Selasa 21 Jun 2022 19:01 WIB

Sebanyak 800 Pengungsi Suriah di Turki Kembali ke Negara Mereka

Sebagian besar warga Suriah masih tinggal di Turki demi kesejahteraan

Rep: Rizky Jaramaya / Red: Nashih Nashrullah
Ilustrasi pengungsi Suriah di perbatasan Turki. Sebagian besar warga Suriah masih tinggal di Turki demi kesejahteraan
Foto: Mehmet Guzel/EPA
Ilustrasi pengungsi Suriah di perbatasan Turki. Sebagian besar warga Suriah masih tinggal di Turki demi kesejahteraan

REPUBLIKA.CO.ID, ISTANBUL – Perwakilan Turki untuk Komisaris Tinggi PBB untuk Pengungsi (UNHCR), Philippe Leclerc, mengatakan, sekitar 800 pengungsi Suriah kembali ke negara mereka dari Turki setiap pekan.

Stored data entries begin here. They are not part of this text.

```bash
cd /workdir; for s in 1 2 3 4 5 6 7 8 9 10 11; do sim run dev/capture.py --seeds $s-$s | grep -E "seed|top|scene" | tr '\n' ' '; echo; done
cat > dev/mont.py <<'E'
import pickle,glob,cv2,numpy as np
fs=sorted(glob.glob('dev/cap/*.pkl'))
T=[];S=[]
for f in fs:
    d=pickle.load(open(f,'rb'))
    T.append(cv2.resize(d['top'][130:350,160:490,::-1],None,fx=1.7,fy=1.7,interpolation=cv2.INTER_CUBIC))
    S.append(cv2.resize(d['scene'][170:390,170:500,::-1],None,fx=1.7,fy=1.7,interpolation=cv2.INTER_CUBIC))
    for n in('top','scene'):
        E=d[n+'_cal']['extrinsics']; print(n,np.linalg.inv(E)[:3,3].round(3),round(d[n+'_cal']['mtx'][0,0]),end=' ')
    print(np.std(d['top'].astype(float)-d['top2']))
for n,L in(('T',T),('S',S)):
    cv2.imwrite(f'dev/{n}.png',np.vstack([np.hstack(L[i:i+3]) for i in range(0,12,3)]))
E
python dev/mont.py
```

Leclerc menambahkan, kondisi Suriah tidak aman bagi para pengungsi untuk kembali. "Tingkat ketidakpastian di Suriah tidak memungkinkan gerakan pemulangan sukarela massal akhir-akhir ini," kata Leclerc kepada Reuters dalam sebuah wawancara di Istanbul. 

Baca Juga

Leclerc mengatakan, sekitar 800 warga Suriah yang sebagian besar adalah lajang, kembali ke wilayah utara Suriah setiap pekan. Tetapi sebagian besar warga Suriah memutuskan untuk tetap tinggal di Turki karena kondisi ekonomi mereka lebih baik daripada di Suriah.   

"Secara alami orang percaya bahwa masa depan mereka ada di Turki daripada Suriah, karena sangat sedikit kemajuan yang telah kita lihat. Kondisi politik, sosial, dan ekonomi di Suriah memburuk," kata Leclerc. 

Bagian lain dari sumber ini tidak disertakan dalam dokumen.